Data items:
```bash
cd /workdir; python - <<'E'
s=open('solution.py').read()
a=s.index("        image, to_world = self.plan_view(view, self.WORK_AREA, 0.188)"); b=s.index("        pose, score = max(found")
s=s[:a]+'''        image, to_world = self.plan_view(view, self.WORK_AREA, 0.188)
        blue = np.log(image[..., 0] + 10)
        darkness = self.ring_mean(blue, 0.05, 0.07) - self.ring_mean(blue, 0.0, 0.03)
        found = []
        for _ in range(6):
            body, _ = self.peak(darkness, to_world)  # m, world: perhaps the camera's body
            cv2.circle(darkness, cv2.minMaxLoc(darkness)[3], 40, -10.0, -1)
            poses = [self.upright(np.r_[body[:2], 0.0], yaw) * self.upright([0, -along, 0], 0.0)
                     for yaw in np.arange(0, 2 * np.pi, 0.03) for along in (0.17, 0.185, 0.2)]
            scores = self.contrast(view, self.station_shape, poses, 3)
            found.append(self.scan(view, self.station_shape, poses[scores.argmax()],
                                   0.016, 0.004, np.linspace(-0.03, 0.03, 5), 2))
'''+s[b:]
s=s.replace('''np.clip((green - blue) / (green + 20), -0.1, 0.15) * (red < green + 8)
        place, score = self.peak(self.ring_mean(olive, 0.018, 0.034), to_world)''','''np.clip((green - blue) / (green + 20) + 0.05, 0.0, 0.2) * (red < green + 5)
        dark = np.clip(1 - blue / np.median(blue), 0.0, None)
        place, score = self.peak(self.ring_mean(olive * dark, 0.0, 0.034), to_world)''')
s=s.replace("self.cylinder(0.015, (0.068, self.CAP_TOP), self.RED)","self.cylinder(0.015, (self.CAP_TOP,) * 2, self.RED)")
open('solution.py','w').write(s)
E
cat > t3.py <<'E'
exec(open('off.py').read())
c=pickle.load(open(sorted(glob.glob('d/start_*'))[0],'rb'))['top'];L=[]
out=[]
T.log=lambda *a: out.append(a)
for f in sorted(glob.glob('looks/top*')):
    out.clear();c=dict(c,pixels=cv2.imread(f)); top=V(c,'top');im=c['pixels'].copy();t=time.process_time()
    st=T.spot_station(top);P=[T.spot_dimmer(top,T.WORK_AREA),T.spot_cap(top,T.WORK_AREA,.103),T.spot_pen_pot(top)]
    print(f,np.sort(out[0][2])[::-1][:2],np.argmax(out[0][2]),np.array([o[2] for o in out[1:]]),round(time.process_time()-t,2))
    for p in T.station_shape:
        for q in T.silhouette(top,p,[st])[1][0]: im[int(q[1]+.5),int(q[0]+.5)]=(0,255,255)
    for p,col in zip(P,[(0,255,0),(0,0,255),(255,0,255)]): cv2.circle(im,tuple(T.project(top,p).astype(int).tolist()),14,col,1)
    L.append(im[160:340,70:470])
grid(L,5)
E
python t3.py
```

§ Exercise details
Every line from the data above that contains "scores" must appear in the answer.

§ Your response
            scores = self.contrast(view, self.station_shape, poses, 3)
            found.append(self.scan(view, self.station_shape, poses[scores.argmax()],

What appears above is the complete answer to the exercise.